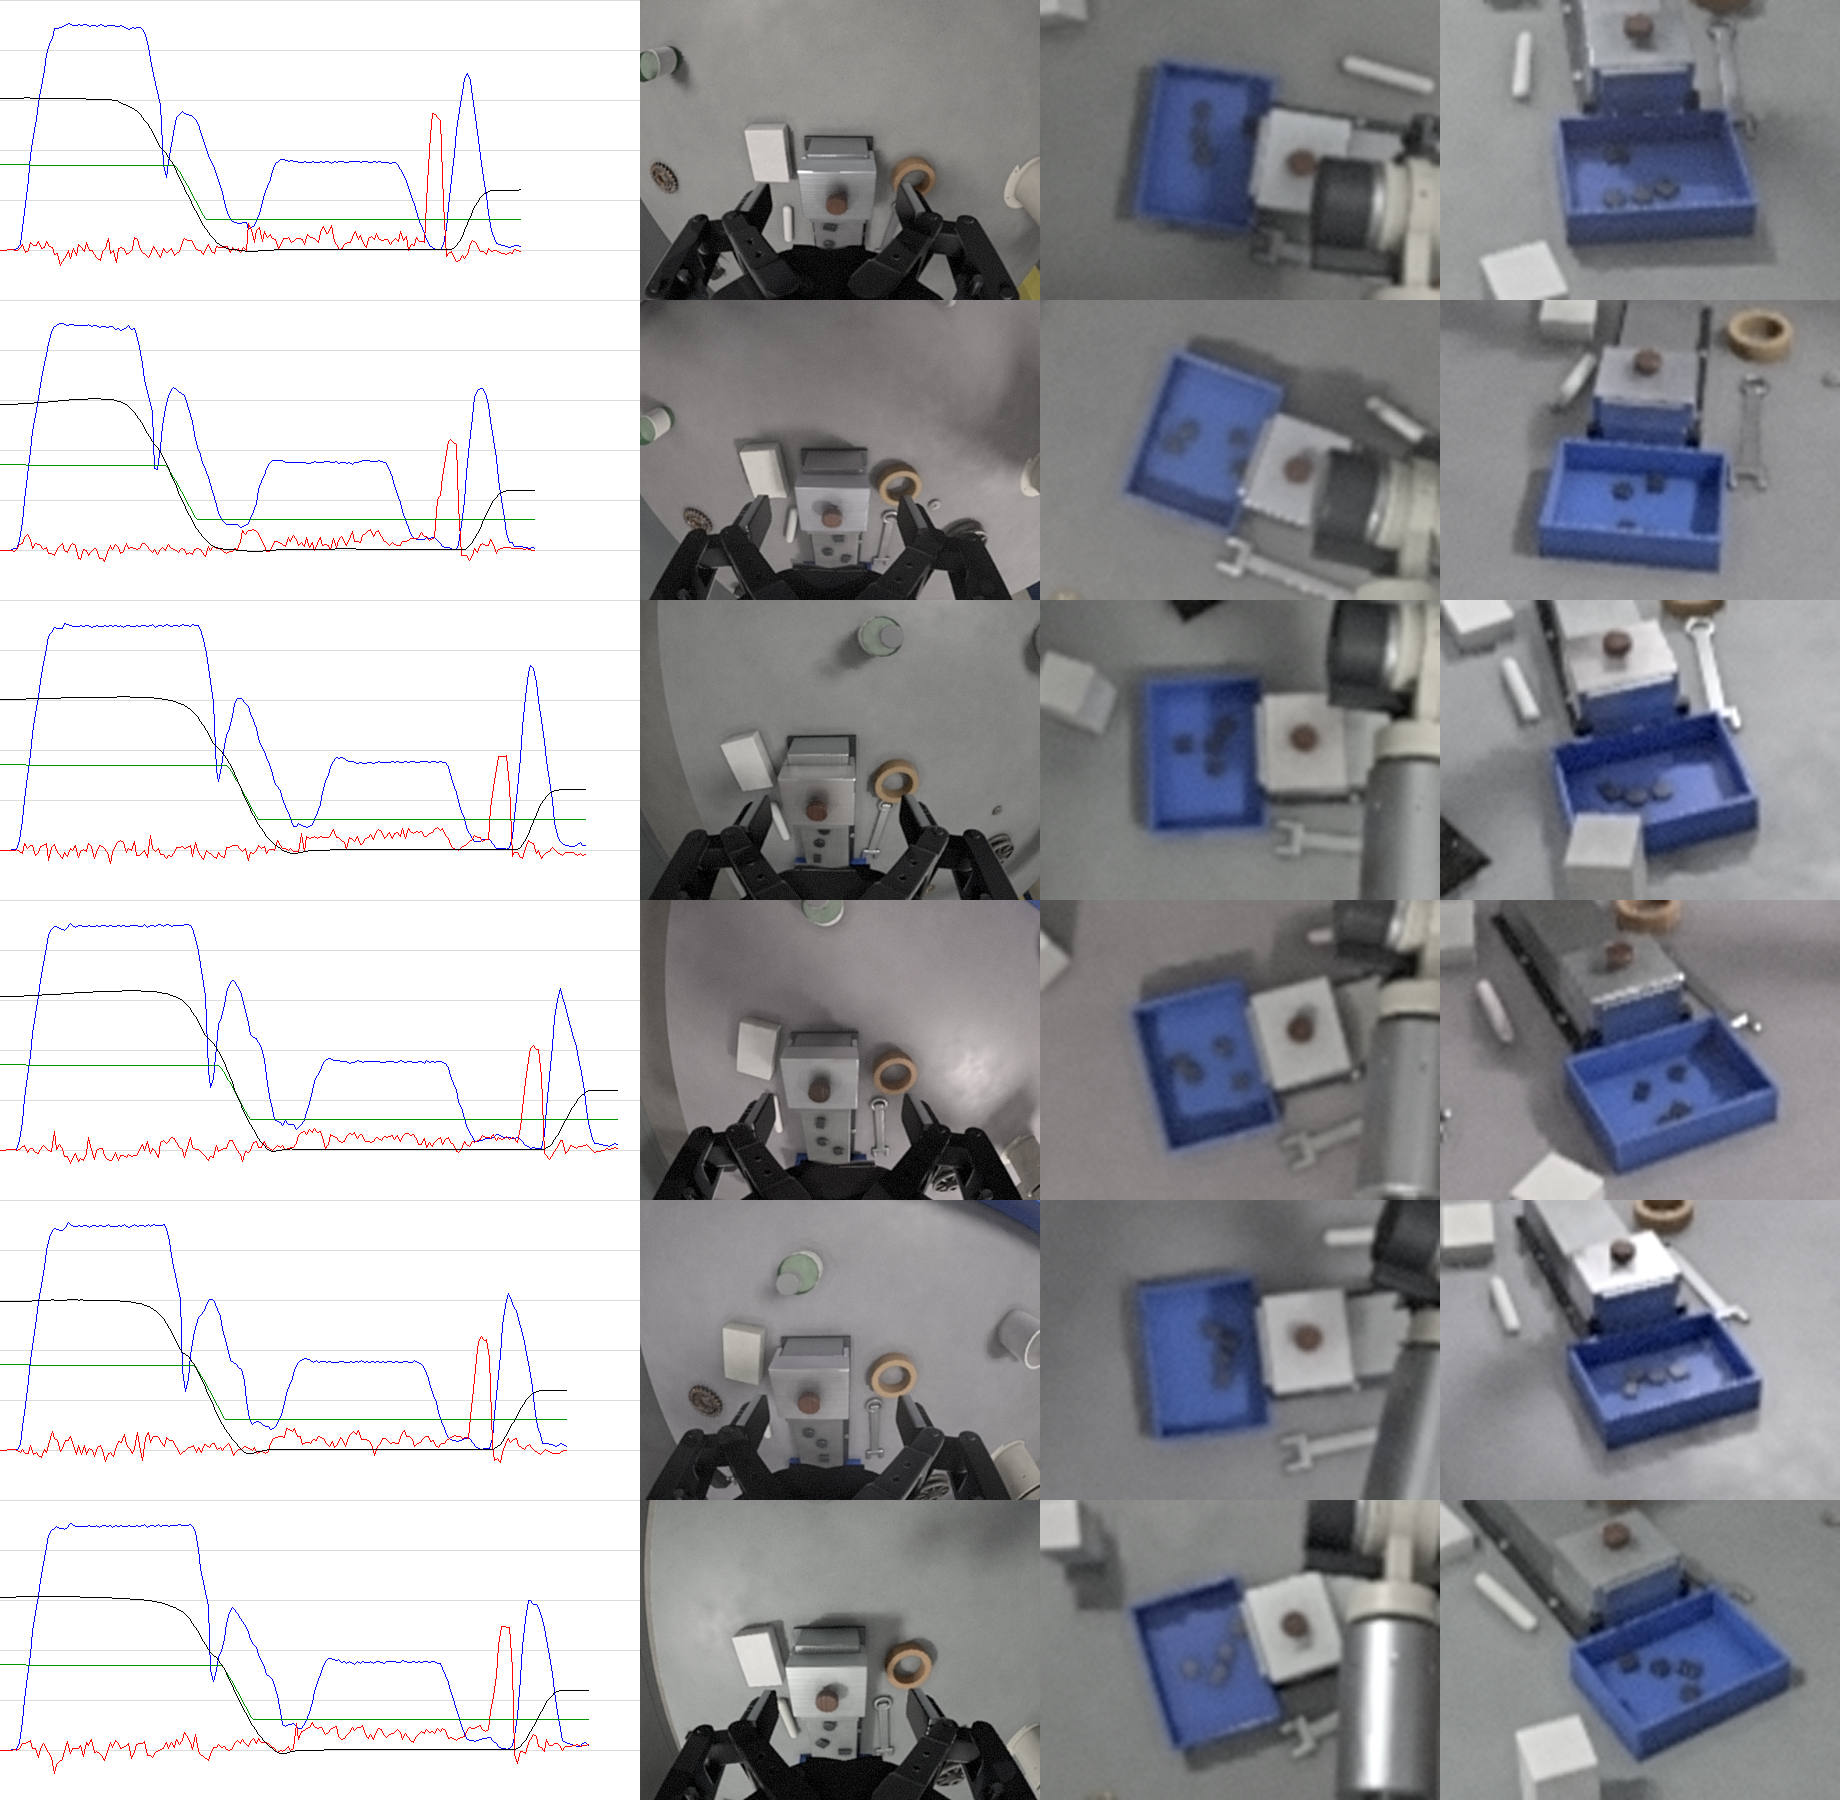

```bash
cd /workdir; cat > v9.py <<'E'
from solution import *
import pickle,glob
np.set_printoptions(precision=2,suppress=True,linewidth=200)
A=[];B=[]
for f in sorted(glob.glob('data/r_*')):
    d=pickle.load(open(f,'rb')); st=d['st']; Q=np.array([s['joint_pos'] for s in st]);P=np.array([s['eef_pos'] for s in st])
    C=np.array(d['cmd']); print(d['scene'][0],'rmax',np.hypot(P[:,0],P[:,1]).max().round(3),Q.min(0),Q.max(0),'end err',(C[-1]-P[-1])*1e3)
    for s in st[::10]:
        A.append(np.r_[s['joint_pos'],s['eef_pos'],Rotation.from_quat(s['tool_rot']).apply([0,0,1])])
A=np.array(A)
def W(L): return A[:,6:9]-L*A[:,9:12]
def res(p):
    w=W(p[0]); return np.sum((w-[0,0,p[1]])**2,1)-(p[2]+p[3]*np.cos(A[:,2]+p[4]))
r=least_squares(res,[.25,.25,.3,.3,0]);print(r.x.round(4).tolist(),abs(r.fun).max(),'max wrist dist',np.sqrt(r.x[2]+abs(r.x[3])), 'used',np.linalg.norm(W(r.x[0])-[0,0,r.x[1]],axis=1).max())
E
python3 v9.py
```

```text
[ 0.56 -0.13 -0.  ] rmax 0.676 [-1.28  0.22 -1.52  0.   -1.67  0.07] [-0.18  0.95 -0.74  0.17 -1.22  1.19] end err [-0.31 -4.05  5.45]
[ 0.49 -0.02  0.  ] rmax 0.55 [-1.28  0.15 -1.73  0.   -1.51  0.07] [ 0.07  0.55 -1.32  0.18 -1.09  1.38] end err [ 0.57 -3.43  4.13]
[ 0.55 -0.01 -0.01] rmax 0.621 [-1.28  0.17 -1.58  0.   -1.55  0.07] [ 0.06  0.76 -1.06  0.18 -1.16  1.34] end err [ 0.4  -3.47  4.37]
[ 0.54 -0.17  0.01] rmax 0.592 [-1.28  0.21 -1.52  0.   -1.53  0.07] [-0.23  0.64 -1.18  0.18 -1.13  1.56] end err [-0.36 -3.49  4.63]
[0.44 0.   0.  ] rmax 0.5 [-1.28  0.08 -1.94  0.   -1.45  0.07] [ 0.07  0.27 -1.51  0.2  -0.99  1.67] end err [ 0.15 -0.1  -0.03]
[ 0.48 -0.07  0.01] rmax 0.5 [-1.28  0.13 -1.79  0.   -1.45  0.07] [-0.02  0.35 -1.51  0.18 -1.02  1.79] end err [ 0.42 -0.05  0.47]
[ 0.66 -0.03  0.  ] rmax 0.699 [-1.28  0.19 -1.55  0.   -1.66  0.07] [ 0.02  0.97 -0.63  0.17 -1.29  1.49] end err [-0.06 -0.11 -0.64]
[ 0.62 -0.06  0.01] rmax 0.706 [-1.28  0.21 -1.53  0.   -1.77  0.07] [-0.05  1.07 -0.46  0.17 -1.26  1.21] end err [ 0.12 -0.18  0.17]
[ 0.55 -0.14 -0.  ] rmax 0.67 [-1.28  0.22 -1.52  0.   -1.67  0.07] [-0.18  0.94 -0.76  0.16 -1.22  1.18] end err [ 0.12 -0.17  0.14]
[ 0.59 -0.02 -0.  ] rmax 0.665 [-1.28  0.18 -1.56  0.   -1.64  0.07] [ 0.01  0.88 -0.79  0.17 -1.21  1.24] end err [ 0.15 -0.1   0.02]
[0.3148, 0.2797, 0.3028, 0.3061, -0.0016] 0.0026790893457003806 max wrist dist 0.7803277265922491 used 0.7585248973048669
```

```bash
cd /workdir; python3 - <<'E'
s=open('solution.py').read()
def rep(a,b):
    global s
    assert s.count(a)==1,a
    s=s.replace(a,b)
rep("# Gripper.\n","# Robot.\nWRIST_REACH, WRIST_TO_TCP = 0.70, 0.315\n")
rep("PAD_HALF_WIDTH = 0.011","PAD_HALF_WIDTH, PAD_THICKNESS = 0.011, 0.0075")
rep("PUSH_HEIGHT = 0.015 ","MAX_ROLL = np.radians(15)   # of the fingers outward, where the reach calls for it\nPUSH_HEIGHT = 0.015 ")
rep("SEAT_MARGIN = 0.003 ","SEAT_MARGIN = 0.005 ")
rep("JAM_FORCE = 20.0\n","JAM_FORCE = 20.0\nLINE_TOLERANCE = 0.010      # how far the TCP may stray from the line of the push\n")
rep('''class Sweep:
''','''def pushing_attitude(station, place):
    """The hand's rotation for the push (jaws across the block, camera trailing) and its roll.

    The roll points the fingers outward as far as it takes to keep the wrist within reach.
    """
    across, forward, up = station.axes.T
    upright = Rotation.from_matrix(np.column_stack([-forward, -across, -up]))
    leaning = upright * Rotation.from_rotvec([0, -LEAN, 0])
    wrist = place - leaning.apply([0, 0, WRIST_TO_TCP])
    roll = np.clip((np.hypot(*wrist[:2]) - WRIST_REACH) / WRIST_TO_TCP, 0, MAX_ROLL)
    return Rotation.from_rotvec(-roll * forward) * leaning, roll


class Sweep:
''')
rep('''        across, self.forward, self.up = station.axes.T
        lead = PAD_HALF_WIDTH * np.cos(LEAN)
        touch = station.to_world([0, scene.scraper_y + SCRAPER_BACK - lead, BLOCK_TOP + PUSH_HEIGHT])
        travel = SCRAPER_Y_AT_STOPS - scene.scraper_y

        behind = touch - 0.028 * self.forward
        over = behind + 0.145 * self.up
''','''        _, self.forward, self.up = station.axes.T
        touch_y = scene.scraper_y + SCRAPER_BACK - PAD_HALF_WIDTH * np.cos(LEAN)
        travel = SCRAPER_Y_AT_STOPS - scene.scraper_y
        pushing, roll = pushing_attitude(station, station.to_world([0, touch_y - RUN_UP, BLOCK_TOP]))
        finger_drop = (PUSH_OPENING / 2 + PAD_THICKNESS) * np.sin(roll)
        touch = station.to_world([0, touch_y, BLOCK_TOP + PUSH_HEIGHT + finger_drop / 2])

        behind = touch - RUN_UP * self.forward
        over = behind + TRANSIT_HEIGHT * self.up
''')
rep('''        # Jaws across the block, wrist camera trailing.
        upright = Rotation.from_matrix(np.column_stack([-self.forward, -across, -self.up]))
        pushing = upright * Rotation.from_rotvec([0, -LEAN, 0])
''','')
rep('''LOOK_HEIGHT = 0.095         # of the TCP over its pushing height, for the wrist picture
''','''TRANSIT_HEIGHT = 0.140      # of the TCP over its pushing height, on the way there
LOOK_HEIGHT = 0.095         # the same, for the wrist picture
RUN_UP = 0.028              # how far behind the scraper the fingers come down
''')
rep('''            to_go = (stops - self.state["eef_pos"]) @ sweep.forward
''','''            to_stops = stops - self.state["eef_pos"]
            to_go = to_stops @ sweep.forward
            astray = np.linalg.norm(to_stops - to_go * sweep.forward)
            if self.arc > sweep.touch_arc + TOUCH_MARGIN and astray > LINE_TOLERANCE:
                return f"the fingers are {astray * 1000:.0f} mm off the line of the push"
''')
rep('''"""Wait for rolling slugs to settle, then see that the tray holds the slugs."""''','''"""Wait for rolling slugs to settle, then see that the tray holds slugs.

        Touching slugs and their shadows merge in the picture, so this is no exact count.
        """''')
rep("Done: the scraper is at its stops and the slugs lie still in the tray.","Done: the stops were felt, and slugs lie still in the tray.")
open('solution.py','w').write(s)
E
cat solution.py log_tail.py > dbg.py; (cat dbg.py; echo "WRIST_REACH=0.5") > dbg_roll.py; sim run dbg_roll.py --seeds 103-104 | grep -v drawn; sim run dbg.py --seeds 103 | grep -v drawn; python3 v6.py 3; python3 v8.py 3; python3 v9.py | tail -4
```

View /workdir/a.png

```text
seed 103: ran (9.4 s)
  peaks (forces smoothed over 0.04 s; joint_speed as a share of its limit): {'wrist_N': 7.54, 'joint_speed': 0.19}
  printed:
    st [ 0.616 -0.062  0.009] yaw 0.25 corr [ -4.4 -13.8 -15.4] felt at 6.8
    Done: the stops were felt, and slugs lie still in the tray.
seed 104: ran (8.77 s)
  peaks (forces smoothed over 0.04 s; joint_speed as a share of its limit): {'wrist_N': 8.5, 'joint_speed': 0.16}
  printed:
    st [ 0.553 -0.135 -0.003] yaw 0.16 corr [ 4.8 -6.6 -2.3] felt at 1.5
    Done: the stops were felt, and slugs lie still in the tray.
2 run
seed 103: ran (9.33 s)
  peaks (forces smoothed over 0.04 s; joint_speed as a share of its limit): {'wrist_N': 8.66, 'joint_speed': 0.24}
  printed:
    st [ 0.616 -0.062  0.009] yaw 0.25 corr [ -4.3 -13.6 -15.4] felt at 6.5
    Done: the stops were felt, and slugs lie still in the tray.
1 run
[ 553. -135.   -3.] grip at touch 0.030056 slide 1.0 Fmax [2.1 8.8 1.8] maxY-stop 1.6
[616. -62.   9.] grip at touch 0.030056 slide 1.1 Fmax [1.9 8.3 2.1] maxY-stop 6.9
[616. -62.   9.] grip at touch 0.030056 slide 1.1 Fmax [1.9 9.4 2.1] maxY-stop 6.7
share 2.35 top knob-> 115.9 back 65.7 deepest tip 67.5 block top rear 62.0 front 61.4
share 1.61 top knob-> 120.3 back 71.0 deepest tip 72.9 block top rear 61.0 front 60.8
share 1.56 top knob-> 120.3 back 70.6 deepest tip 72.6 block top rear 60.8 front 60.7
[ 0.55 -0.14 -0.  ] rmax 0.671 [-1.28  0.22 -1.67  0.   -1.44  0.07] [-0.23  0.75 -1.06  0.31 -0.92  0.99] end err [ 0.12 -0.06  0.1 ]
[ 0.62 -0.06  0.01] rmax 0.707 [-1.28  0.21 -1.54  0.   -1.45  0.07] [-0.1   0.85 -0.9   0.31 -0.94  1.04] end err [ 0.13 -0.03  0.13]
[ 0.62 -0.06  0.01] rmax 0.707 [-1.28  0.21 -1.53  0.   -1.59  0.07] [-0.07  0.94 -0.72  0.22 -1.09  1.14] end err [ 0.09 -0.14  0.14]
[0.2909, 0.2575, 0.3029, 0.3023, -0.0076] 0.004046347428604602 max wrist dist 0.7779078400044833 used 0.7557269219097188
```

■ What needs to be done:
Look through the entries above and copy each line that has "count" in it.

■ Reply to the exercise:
    assert s.count(a)==1,a
        Touching slugs and their shadows merge in the picture, so this is no exact count.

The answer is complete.